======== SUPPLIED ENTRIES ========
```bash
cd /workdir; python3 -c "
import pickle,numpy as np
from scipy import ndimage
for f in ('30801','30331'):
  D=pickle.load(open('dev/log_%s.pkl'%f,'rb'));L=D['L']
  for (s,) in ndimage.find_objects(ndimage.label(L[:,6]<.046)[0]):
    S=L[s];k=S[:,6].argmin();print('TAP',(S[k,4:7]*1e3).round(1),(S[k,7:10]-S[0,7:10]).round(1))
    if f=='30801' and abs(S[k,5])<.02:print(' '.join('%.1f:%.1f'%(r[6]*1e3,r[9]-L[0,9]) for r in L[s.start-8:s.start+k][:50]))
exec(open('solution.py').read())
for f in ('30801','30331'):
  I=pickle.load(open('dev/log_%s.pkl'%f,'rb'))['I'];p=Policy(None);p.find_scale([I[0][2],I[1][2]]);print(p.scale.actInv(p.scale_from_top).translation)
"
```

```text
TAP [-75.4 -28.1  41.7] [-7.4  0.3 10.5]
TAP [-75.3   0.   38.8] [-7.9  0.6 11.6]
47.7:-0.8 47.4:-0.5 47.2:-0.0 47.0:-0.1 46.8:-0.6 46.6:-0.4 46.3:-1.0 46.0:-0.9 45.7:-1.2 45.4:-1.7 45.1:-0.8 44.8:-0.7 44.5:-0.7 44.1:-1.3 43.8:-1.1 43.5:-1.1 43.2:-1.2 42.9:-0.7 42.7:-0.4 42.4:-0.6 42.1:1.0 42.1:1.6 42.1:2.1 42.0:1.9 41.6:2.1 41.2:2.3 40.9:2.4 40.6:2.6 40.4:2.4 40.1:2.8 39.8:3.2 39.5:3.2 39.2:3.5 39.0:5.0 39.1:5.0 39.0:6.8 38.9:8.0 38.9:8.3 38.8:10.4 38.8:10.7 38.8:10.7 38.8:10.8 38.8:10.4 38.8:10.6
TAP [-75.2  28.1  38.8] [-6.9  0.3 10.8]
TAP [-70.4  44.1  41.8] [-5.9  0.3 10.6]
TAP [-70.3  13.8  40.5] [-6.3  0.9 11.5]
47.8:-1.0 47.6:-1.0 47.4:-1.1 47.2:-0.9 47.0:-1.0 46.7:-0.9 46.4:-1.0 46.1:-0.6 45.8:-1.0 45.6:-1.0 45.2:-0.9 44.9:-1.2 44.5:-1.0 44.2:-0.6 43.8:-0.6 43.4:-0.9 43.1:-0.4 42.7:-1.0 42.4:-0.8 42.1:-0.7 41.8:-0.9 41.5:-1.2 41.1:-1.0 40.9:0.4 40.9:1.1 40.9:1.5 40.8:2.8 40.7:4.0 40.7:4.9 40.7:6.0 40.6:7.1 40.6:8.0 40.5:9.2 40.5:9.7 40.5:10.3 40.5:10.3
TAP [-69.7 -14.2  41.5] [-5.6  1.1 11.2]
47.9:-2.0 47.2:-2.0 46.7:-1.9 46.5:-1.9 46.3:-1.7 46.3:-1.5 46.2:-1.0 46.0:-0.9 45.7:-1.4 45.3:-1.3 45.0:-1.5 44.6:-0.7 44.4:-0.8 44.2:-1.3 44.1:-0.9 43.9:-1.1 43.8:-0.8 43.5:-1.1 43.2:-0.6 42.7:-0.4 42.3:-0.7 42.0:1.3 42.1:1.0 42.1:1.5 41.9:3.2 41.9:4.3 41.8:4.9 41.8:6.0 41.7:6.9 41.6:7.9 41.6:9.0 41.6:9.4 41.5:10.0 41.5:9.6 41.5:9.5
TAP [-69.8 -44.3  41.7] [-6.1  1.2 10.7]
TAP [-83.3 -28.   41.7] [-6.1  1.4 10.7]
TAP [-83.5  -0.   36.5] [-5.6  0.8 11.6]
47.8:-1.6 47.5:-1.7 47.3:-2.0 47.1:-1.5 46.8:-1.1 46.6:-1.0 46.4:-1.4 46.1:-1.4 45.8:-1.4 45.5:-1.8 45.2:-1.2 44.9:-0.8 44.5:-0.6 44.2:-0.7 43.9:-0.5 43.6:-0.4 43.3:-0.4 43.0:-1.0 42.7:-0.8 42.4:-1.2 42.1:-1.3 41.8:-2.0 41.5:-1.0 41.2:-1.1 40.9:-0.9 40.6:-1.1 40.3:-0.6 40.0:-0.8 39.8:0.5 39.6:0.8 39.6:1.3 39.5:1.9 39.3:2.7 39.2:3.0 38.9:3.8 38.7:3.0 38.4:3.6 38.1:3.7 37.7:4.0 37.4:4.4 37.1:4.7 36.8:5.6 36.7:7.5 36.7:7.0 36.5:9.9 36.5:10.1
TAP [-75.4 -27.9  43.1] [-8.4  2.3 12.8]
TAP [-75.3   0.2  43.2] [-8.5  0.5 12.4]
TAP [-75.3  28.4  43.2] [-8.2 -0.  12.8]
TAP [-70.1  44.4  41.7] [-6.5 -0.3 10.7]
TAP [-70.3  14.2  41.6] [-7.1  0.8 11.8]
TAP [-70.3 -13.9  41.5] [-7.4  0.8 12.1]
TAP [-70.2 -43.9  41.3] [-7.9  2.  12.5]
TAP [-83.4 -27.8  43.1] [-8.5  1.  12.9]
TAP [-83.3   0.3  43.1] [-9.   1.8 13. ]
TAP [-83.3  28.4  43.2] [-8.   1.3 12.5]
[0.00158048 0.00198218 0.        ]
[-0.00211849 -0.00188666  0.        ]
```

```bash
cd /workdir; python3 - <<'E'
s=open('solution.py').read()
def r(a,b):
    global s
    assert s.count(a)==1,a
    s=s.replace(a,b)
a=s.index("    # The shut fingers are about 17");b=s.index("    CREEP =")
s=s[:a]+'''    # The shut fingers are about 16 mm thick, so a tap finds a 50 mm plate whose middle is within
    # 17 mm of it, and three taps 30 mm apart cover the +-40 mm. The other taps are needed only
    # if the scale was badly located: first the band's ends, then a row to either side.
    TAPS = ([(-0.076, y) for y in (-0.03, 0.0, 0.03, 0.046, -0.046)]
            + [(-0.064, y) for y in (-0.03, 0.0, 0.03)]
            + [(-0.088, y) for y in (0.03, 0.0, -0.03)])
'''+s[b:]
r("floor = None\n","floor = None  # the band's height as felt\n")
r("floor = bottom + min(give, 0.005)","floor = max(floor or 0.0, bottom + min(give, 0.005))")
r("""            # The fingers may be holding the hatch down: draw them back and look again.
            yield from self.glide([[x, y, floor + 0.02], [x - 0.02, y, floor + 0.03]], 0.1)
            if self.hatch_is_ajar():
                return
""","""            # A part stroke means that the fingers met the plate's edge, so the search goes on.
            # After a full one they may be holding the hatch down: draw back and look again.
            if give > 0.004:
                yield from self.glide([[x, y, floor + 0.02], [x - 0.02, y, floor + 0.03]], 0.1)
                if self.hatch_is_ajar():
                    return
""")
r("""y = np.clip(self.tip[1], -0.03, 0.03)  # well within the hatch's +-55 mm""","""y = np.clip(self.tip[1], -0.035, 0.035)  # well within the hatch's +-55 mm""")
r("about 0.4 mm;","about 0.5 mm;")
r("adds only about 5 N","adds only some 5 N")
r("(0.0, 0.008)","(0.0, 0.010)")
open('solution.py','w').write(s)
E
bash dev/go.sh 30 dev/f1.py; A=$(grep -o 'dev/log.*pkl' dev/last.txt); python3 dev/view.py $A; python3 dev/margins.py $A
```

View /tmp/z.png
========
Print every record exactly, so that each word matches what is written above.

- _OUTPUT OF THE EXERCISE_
```bash
cd /workdir; python3 -c "
import pickle,numpy as np
from scipy import ndimage
for f in ('30801','30331'):
  D=pickle.load(open('dev/log_%s.pkl'%f,'rb'));L=D['L']
  for (s,) in ndimage.find_objects(ndimage.label(L[:,6]<.046)[0]):
    S=L[s];k=S[:,6].argmin();print('TAP',(S[k,4:7]*1e3).round(1),(S[k,7:10]-S[0,7:10]).round(1))
    if f=='30801' and abs(S[k,5])<.02:print(' '.join('%.1f:%.1f'%(r[6]*1e3,r[9]-L[0,9]) for r in L[s.start-8:s.start+k][:50]))
exec(open('solution.py').read())
for f in ('30801','30331'):
  I=pickle.load(open('dev/log_%s.pkl'%f,'rb'))['I'];p=Policy(None);p.find_scale([I[0][2],I[1][2]]);print(p.scale.actInv(p.scale_from_top).translation)
"
```

```text
TAP [-75.4 -28.1  41.7] [-7.4  0.3 10.5]
TAP [-75.3   0.   38.8] [-7.9  0.6 11.6]
47.7:-0.8 47.4:-0.5 47.2:-0.0 47.0:-0.1 46.8:-0.6 46.6:-0.4 46.3:-1.0 46.0:-0.9 45.7:-1.2 45.4:-1.7 45.1:-0.8 44.8:-0.7 44.5:-0.7 44.1:-1.3 43.8:-1.1 43.5:-1.1 43.2:-1.2 42.9:-0.7 42.7:-0.4 42.4:-0.6 42.1:1.0 42.1:1.6 42.1:2.1 42.0:1.9 41.6:2.1 41.2:2.3 40.9:2.4 40.6:2.6 40.4:2.4 40.1:2.8 39.8:3.2 39.5:3.2 39.2:3.5 39.0:5.0 39.1:5.0 39.0:6.8 38.9:8.0 38.9:8.3 38.8:10.4 38.8:10.7 38.8:10.7 38.8:10.8 38.8:10.4 38.8:10.6
TAP [-75.2  28.1  38.8] [-6.9  0.3 10.8]
TAP [-70.4  44.1  41.8] [-5.9  0.3 10.6]
TAP [-70.3  13.8  40.5] [-6.3  0.9 11.5]
47.8:-1.0 47.6:-1.0 47.4:-1.1 47.2:-0.9 47.0:-1.0 46.7:-0.9 46.4:-1.0 46.1:-0.6 45.8:-1.0 45.6:-1.0 45.2:-0.9 44.9:-1.2 44.5:-1.0 44.2:-0.6 43.8:-0.6 43.4:-0.9 43.1:-0.4 42.7:-1.0 42.4:-0.8 42.1:-0.7 41.8:-0.9 41.5:-1.2 41.1:-1.0 40.9:0.4 40.9:1.1 40.9:1.5 40.8:2.8 40.7:4.0 40.7:4.9 40.7:6.0 40.6:7.1 40.6:8.0 40.5:9.2 40.5:9.7 40.5:10.3 40.5:10.3
TAP [-69.7 -14.2  41.5] [-5.6  1.1 11.2]
47.9:-2.0 47.2:-2.0 46.7:-1.9 46.5:-1.9 46.3:-1.7 46.3:-1.5 46.2:-1.0 46.0:-0.9 45.7:-1.4 45.3:-1.3 45.0:-1.5 44.6:-0.7 44.4:-0.8 44.2:-1.3 44.1:-0.9 43.9:-1.1 43.8:-0.8 43.5:-1.1 43.2:-0.6 42.7:-0.4 42.3:-0.7 42.0:1.3 42.1:1.0 42.1:1.5 41.9:3.2 41.9:4.3 41.8:4.9 41.8:6.0 41.7:6.9 41.6:7.9 41.6:9.0 41.6:9.4 41.5:10.0 41.5:9.6 41.5:9.5
TAP [-69.8 -44.3  41.7] [-6.1  1.2 10.7]
TAP [-83.3 -28.   41.7] [-6.1  1.4 10.7]
TAP [-83.5  -0.   36.5] [-5.6  0.8 11.6]
47.8:-1.6 47.5:-1.7 47.3:-2.0 47.1:-1.5 46.8:-1.1 46.6:-1.0 46.4:-1.4 46.1:-1.4 45.8:-1.4 45.5:-1.8 45.2:-1.2 44.9:-0.8 44.5:-0.6 44.2:-0.7 43.9:-0.5 43.6:-0.4 43.3:-0.4 43.0:-1.0 42.7:-0.8 42.4:-1.2 42.1:-1.3 41.8:-2.0 41.5:-1.0 41.2:-1.1 40.9:-0.9 40.6:-1.1 40.3:-0.6 40.0:-0.8 39.8:0.5 39.6:0.8 39.6:1.3 39.5:1.9 39.3:2.7 39.2:3.0 38.9:3.8 38.7:3.0 38.4:3.6 38.1:3.7 37.7:4.0 37.4:4.4 37.1:4.7 36.8:5.6 36.7:7.5 36.7:7.0 36.5:9.9 36.5:10.1
TAP [-75.4 -27.9  43.1] [-8.4  2.3 12.8]
TAP [-75.3   0.2  43.2] [-8.5  0.5 12.4]
TAP [-75.3  28.4  43.2] [-8.2 -0.  12.8]
TAP [-70.1  44.4  41.7] [-6.5 -0.3 10.7]
TAP [-70.3  14.2  41.6] [-7.1  0.8 11.8]
TAP [-70.3 -13.9  41.5] [-7.4  0.8 12.1]
TAP [-70.2 -43.9  41.3] [-7.9  2.  12.5]
TAP [-83.4 -27.8  43.1] [-8.5  1.  12.9]
TAP [-83.3   0.3  43.1] [-9.   1.8 13. ]
TAP [-83.3  28.4  43.2] [-8.   1.3 12.5]
[0.00158048 0.00198218 0.        ]
[-0.00211849 -0.00188666  0.        ]
```

```bash
cd /workdir; python3 - <<'E'
s=open('solution.py').read()
def r(a,b):
    global s
    assert s.count(a)==1,a
    s=s.replace(a,b)
a=s.index("    # The shut fingers are about 17");b=s.index("    CREEP =")
s=s[:a]+'''    # The shut fingers are about 16 mm thick, so a tap finds a 50 mm plate whose middle is within
    # 17 mm of it, and three taps 30 mm apart cover the +-40 mm. The other taps are needed only
    # if the scale was badly located: first the band's ends, then a row to either side.
    TAPS = ([(-0.076, y) for y in (-0.03, 0.0, 0.03, 0.046, -0.046)]
            + [(-0.064, y) for y in (-0.03, 0.0, 0.03)]
            + [(-0.088, y) for y in (0.03, 0.0, -0.03)])
'''+s[b:]
r("floor = None\n","floor = None  # the band's height as felt\n")
r("floor = bottom + min(give, 0.005)","floor = max(floor or 0.0, bottom + min(give, 0.005))")
r("""            # The fingers may be holding the hatch down: draw them back and look again.
            yield from self.glide([[x, y, floor + 0.02], [x - 0.02, y, floor + 0.03]], 0.1)
            if self.hatch_is_ajar():
                return
""","""            # A part stroke means that the fingers met the plate's edge, so the search goes on.
            # After a full one they may be holding the hatch down: draw back and look again.
            if give > 0.004:
                yield from self.glide([[x, y, floor + 0.02], [x - 0.02, y, floor + 0.03]], 0.1)
                if self.hatch_is_ajar():
                    return
""")
r("""y = np.clip(self.tip[1], -0.03, 0.03)  # well within the hatch's +-55 mm""","""y = np.clip(self.tip[1], -0.035, 0.035)  # well within the hatch's +-55 mm""")
r("about 0.4 mm;","about 0.5 mm;")
r("adds only about 5 N","adds only some 5 N")
r("(0.0, 0.008)","(0.0, 0.010)")
open('solution.py','w').write(s)
E
bash dev/go.sh 30 dev/f1.py; A=$(grep -o 'dev/log.*pkl' dev/last.txt); python3 dev/view.py $A; python3 dev/margins.py $A
```

View /tmp/z.png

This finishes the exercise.